Research

Overarching Question

How do cells reprogram membrane trafficking to meet physiological demands?

 

Background and Mission

Over the past several decades, membrane trafficking research has uncovered the core machinery that drives membrane transport, such as coat proteins, SNAREs, and SM proteins. These core machines are conceptually analogous to RNA polymerases and transcription factors in gene expression. However, in gene regulation, the core transcriptional machinery is only part of the system. Additional regulatory layers, such as microRNAs and epigenetic mechanisms, tune gene expression in response to physiological demands.

Membrane trafficking is regulated in a similar way. Our laboratory aims to understand how trafficking behaviors—such as the speed and direction of membrane transport—are tuned by coupling trafficking machinery to broader cellular pathways, including signaling networks, chaperone systems, and metabolic states.

To achieve this goal, we focus on discovering new players that control membrane trafficking reprogramming and establishing their molecular mechanisms. We also investigate how failures in trafficking reprogramming disrupt cellular physiology and contribute to human diseases, particularly metabolic disorders. 

 

Key Findings

1. Vesicle Budding Regulators

We discovered CAPA (Chaperone-Assisted Adaptor Protein Assembly), a mechanism in which molecular chaperones guide the assembly of adaptor protein (AP) complexes during vesicle budding.

We identified three assembly chaperones—AAGAB, CCDC32, and MEA1—and elucidated chaperone handover and dual-chaperone collision mechanisms that regulate AP complex assembly. These mechanisms may represent general principles governing the assembly of multiprotein complexes.

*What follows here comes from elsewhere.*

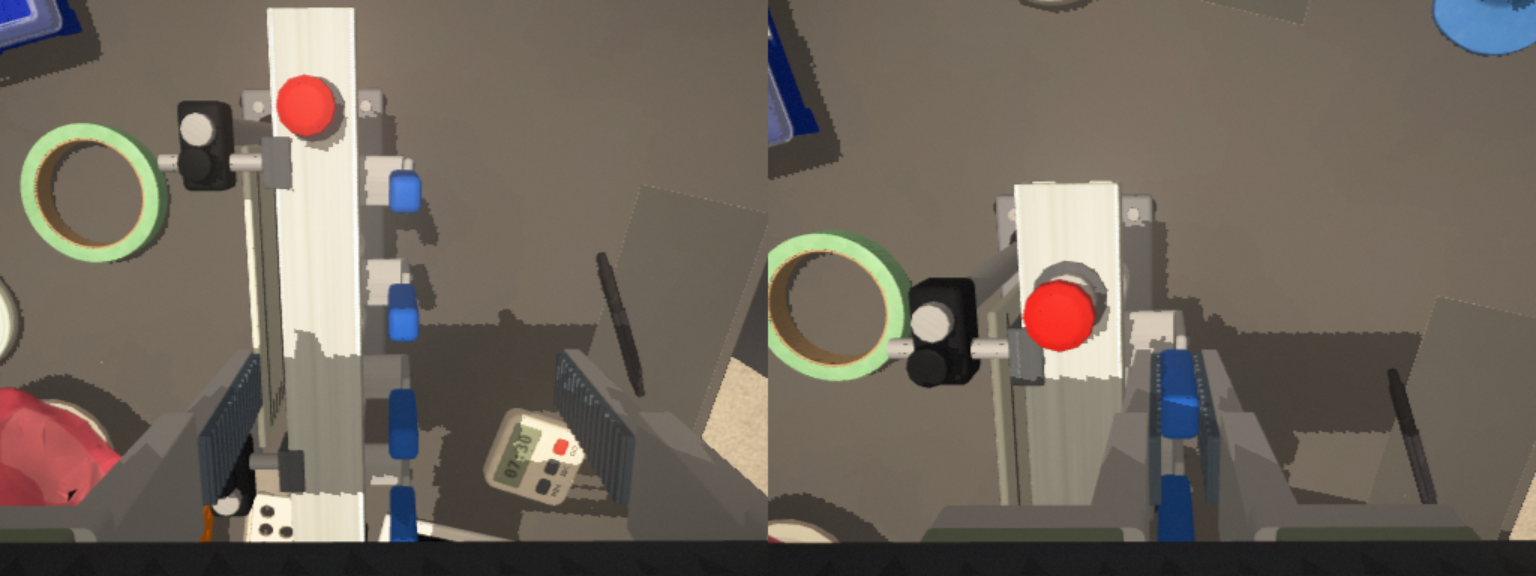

2. Vesicle Fusion Regulators

We discovered the functions and molecular mechanisms of several vesicle fusion regulators, including RabIF, REPS1, and RALBP1. We also elucidated the molecular basis of previously identified trafficking factors whose mechanisms were poorly understood, including Munc18-1 (Munc18a), Munc18-3 (Munc18c), and Synip. These studies reveal new regulatory principles governing vesicle fusion. 

3. Other Trafficking Regulators

Our work has also uncovered molecular functions of regulators beyond classic vesicle budding and fusion. Examples include Extended Synaptotagmins (E-Syts), which mediate lipid transfer at membrane contact sites, and COMMD3, which regulates endosomal recycling outside the canonical Commander complex. These findings reveal how membrane trafficking is coordinated with other cellular pathways to support membrane organization and cellular physiology.

 


Acknowledgements

We are grateful to the funding agencies that generously support or have supported our work:

National Institute of Diabetes and Digestive and Kidney Diseases (NIDDK)

National Institute of General Medical Sciences (NIGMS)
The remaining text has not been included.